Valerie Biden Owens, President Joe Biden’s younger sister, discussed her new memoir, “Growing Up Biden,” at a virtual event Thursday.
Owens spoke about her relationship with her older brother, what it’s like being a woman in politics and what she learned from her experience in writing the memoir. Jon Meacham, a Pulitzer-prize winning biographer and historian, moderated the event, which was hosted by the bookstore Politics and Prose and the Office of Student Life.
Owens said she had difficulty choosing what to include in the book because she had hundreds of “vignettes and short stories” she had written over the course of her life. She said choosing what to put into the book was a hard decision and compared it to choosing her favorite child.
“The thread of what put the fabric of family together was commitment and loyalty and love, and then heartbreak and disappointment and loss,” she said.
Owens said while everyone has different stories, what ties family together is commitment, loyalty, love, heartbreak, disappointment and loss. She said she believes all families have more things in common than not, and she said she hopes those who read her book can find themselves within it.
Owens spoke on how she has been her older brother’s friend since childhood and grew to become his most trusted advisor, even to the point where she to managed his campaigns. She said politics during the 1970s was a “man’s world” since there were few women as candidates, campaign managers, pundits or journalists.
“I had it easy in a lot of ways because I was his kid sister,” she said. “He told everybody from the beginning to assume that when I spoke he was speaking, that I represented him.”
Owens said some people viewed her as a small part of her older brother’s team because she was related to him and oftentimes the only woman in the room. She said growing up with the father and brothers she had helped her be comfortable with partnerships with other men and not be intimidated by men.
Owens said she had to deal with men who underestimated her abilities during campaigns and gave her pushback on some of her judgment. She said the men who tried to undervalue her ideas were insecure and not comfortable working with a strong woman, so she worked around them instead.
She said herself and her brother have a complete trust with each other and that he often told her she can speak candidly with him because he knows whatever she says comes from a place of love.
“When you love somebody it doesn’t mean that you roll over and you praise them and put them on a pedestal,” she said. “When you love somebody and you know they’re good, then you expect them to be the best they can be, and I’ve always expected Joe Biden to be the best Joe Biden that he can be.”
Owens said making political decisions is not too different from the decisions people make in their day-to-day lives, figuring out how to spend resources and forming relationships with their neighbors.

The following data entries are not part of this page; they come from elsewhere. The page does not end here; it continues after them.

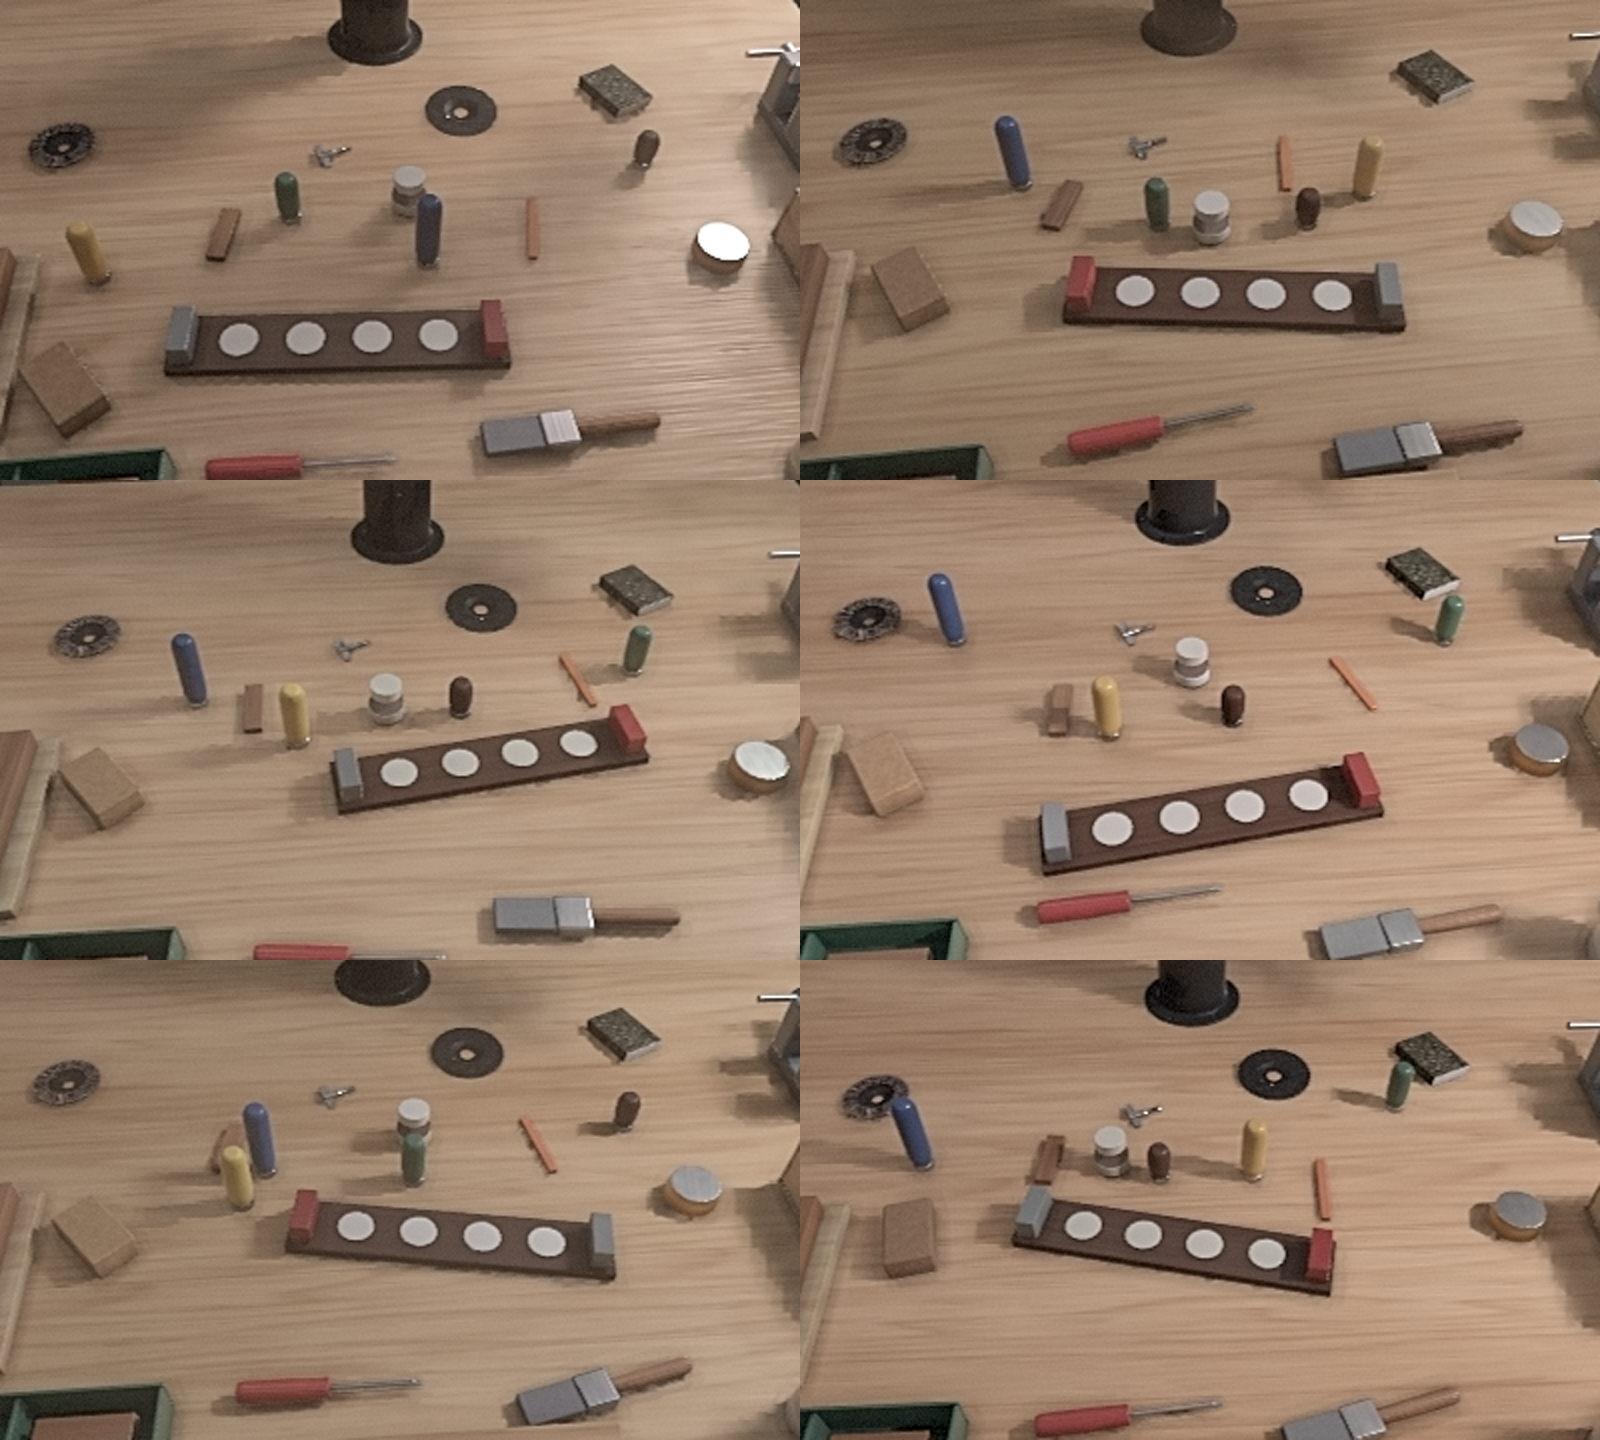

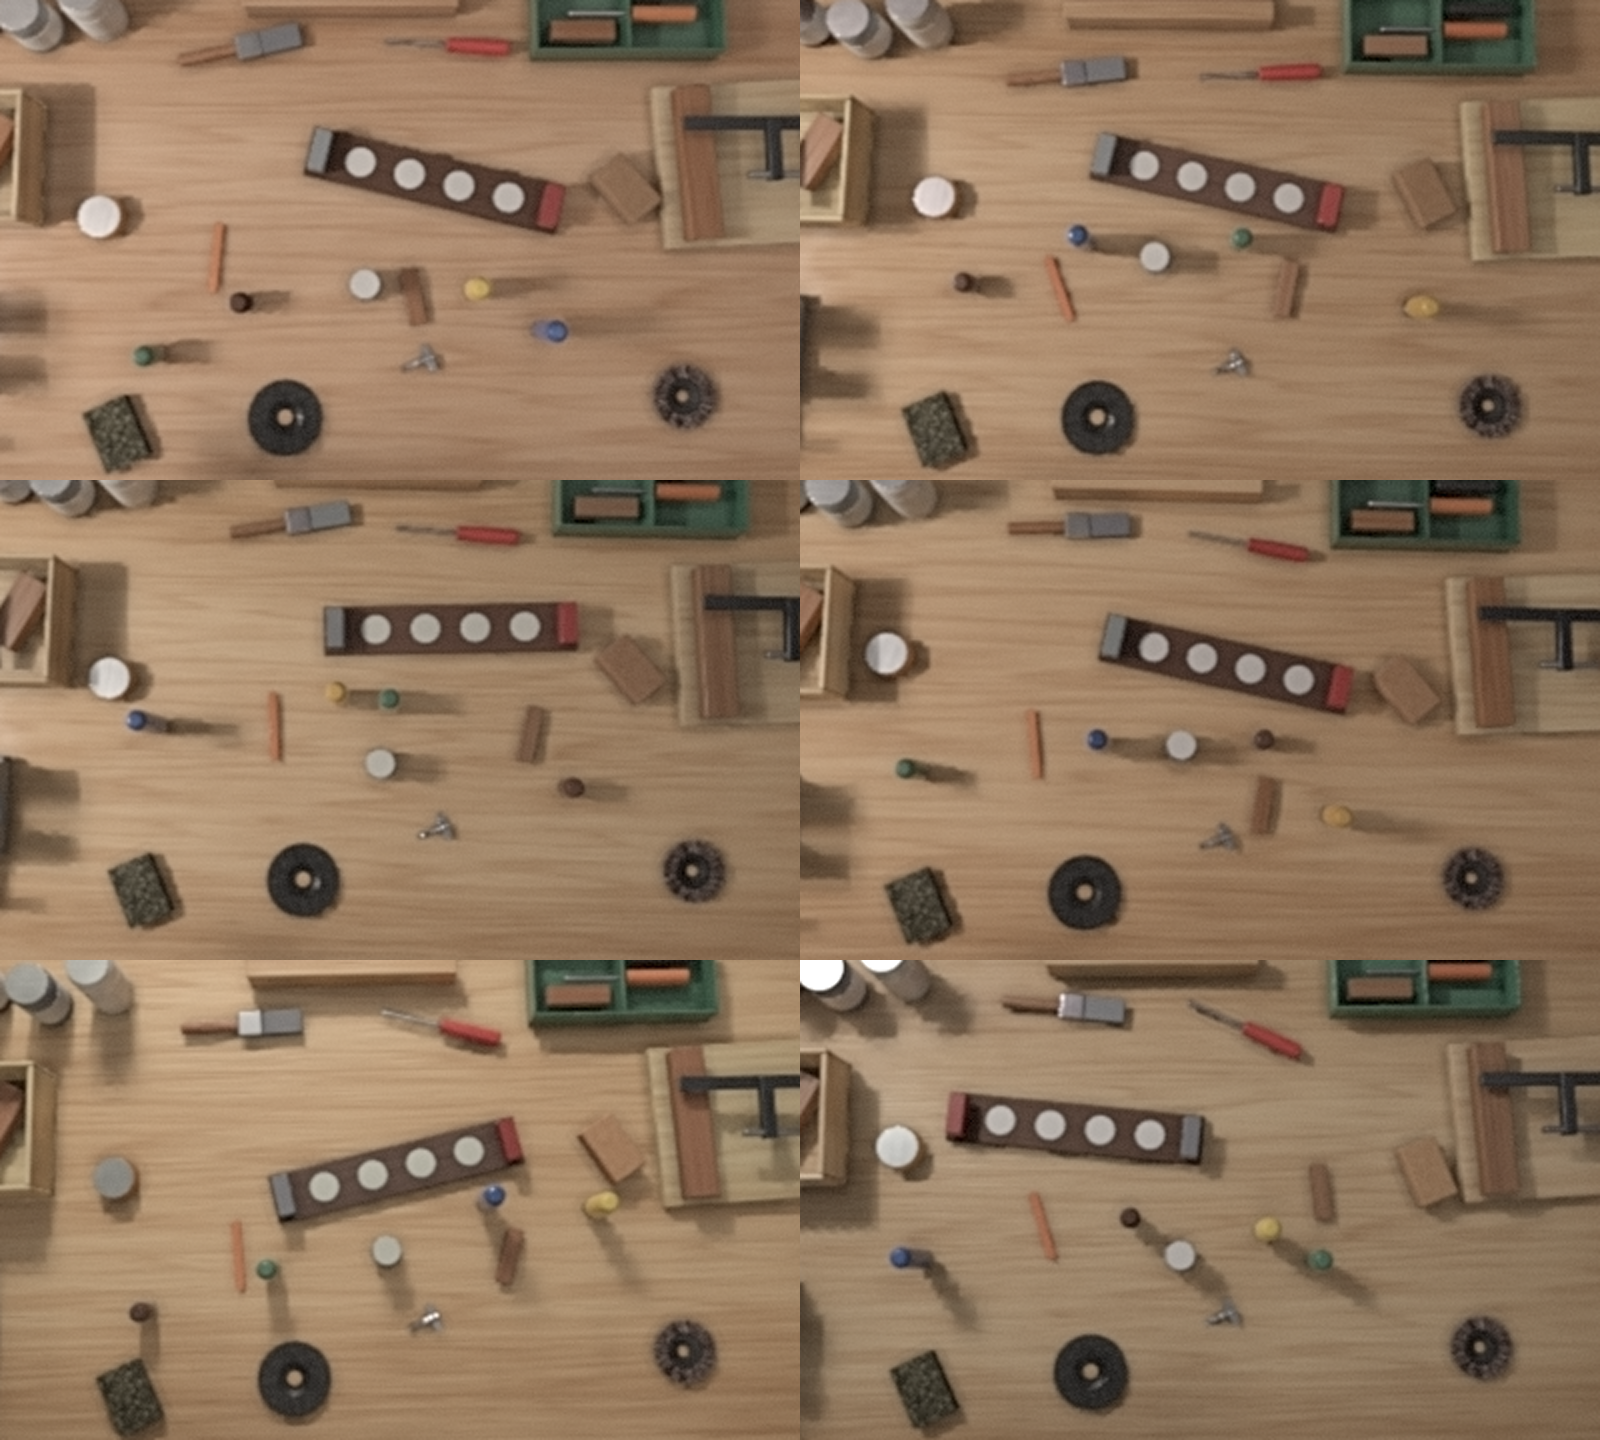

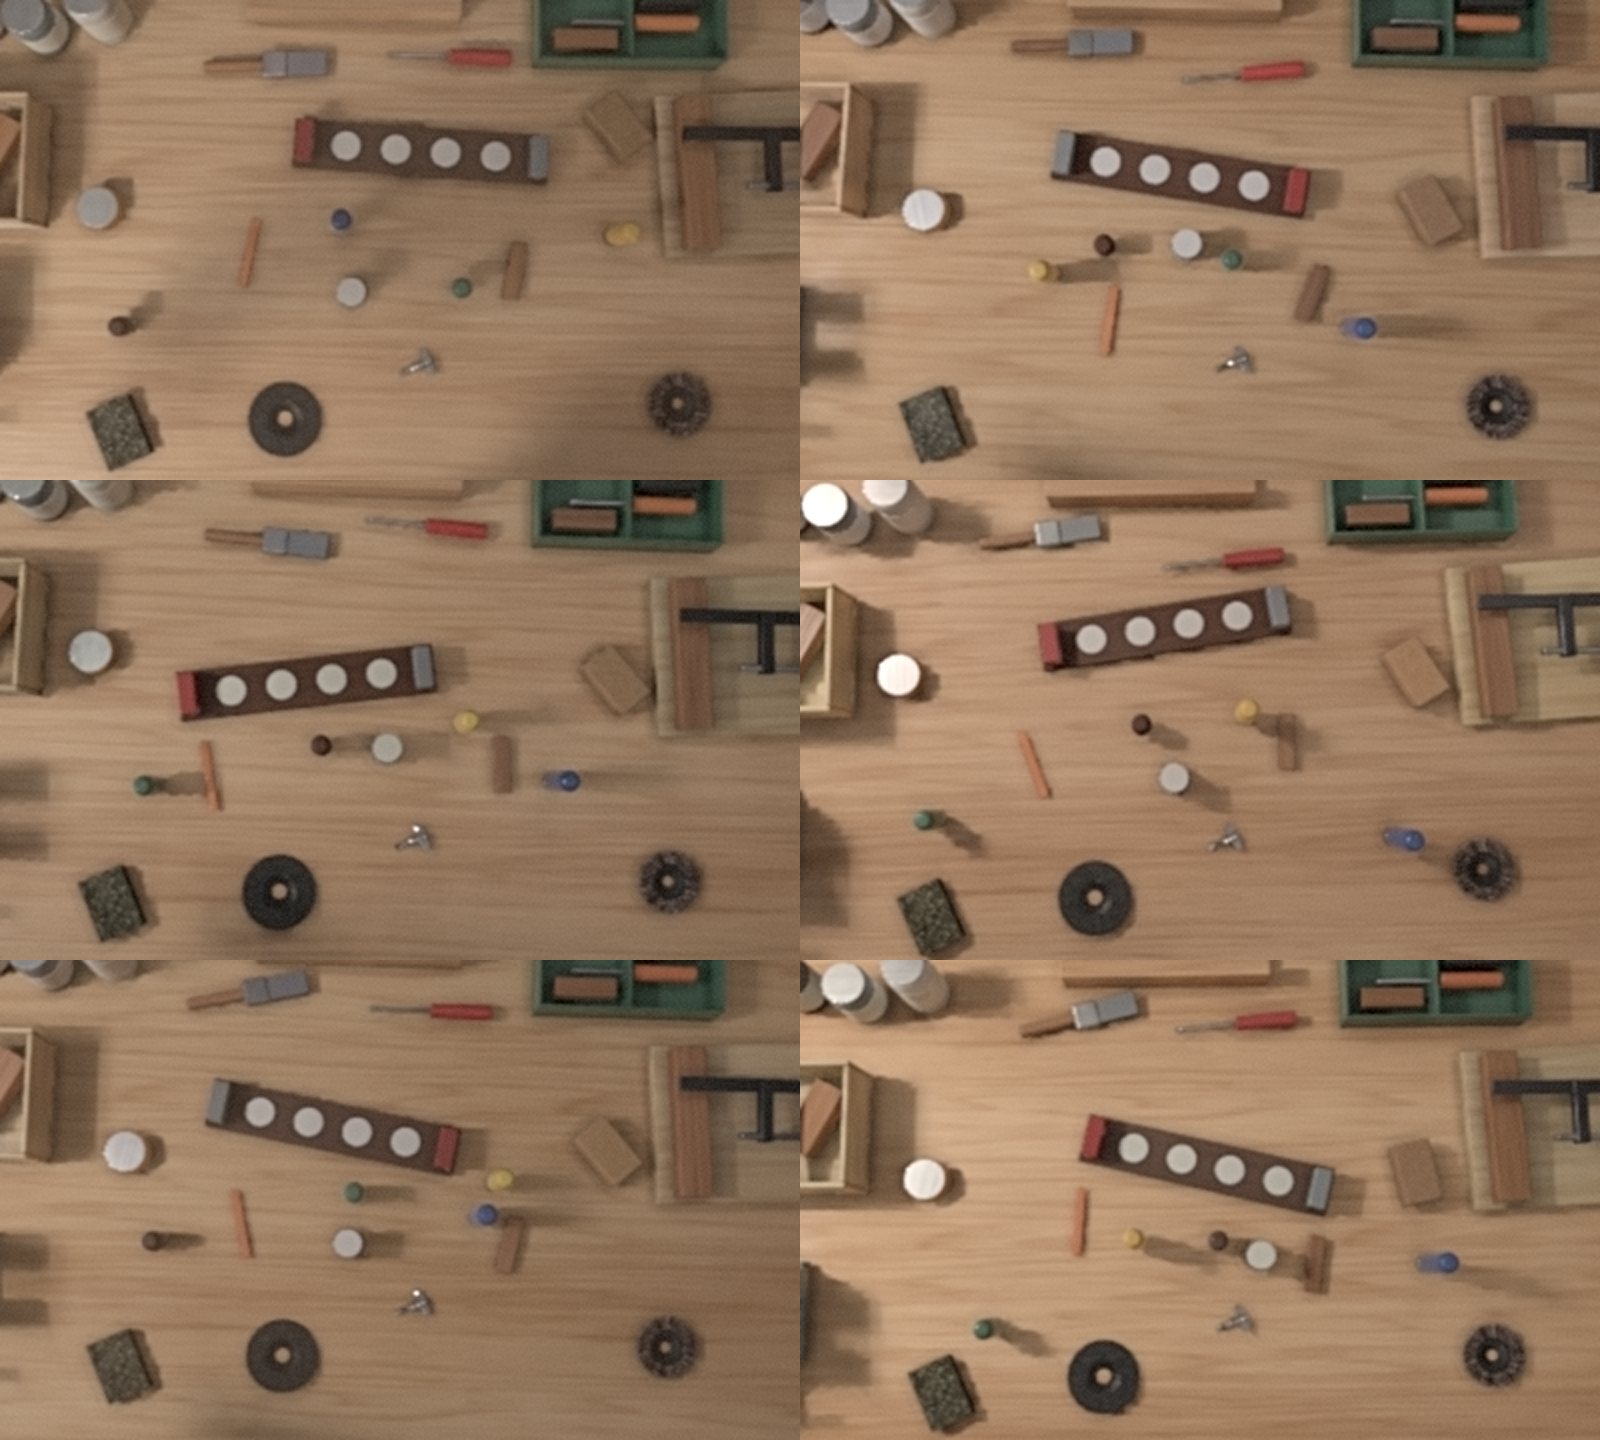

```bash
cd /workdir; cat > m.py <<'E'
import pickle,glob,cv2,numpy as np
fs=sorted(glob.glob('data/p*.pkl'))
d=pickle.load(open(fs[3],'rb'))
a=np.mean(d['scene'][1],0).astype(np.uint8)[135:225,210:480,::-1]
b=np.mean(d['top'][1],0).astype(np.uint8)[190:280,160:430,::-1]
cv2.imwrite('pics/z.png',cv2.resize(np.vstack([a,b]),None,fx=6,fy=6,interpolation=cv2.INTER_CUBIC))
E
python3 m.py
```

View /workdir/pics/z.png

“From the time I opened my eyes, he put his hand out and said ‘Come on, Val, let’s go'” she said. “‘We got things to do, places to go and people to see’ and I went with him.”
Owens said she doesn’t have any electoral ambitions at this point, but said she tells her students leaders that they don’t always have to be the one out front and don’t always have to have a title.
“Sometimes the leader is the one gentle push behind or the whisper in your ear or sometimes the leader is the one who gets in front of you and yanks you over the finish line,” she said.